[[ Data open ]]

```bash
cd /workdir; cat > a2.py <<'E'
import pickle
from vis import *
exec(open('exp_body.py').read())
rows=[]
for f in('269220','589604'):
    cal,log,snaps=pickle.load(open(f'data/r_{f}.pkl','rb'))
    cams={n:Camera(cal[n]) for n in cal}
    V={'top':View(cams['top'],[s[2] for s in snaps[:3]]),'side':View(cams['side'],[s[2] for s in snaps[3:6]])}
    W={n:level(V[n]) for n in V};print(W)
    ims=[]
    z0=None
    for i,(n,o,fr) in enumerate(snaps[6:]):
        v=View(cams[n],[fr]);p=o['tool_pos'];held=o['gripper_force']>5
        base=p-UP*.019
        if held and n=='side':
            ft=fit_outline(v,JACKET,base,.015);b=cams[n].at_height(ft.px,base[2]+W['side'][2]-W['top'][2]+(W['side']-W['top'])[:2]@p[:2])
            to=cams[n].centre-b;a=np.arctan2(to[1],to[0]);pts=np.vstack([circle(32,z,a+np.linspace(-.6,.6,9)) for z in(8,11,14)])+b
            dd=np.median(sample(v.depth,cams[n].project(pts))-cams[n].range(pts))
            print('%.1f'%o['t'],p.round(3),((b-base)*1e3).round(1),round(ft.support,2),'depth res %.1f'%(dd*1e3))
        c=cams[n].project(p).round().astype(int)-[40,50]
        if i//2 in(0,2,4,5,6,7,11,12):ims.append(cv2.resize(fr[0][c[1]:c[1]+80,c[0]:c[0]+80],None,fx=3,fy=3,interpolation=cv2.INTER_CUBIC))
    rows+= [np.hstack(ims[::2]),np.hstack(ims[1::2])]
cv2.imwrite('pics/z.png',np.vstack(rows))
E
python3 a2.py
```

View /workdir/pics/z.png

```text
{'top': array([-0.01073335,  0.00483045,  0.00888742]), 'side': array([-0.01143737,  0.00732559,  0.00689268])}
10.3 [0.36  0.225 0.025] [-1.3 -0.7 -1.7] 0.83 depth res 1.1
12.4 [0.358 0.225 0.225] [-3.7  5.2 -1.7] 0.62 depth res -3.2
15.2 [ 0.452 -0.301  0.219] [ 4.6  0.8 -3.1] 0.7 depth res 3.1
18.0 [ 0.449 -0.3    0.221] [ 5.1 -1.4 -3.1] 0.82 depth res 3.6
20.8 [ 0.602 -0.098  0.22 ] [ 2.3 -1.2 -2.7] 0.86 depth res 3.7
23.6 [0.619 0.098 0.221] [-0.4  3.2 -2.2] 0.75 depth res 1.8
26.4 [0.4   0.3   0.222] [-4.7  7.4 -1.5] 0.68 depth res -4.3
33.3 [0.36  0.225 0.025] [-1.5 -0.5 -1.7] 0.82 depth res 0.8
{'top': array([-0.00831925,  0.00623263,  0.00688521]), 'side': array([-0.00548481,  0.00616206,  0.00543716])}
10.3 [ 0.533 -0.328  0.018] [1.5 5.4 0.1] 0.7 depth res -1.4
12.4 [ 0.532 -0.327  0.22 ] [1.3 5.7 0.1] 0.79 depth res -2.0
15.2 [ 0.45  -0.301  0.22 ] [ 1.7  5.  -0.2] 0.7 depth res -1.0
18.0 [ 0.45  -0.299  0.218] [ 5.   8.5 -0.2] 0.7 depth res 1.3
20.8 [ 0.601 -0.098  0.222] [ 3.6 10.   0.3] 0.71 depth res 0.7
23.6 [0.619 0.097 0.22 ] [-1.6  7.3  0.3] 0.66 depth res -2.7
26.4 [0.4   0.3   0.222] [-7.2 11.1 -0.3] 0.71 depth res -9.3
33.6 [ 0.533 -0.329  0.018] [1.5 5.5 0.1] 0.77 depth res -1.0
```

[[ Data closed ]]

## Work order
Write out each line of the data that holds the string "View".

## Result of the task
    V={'top':View(cams['top'],[s[2] for s in snaps[:3]]),'side':View(cams['side'],[s[2] for s in snaps[3:6]])}
        v=View(cams[n],[fr]);p=o['tool_pos'];held=o['gripper_force']>5
View /workdir/pics/z.png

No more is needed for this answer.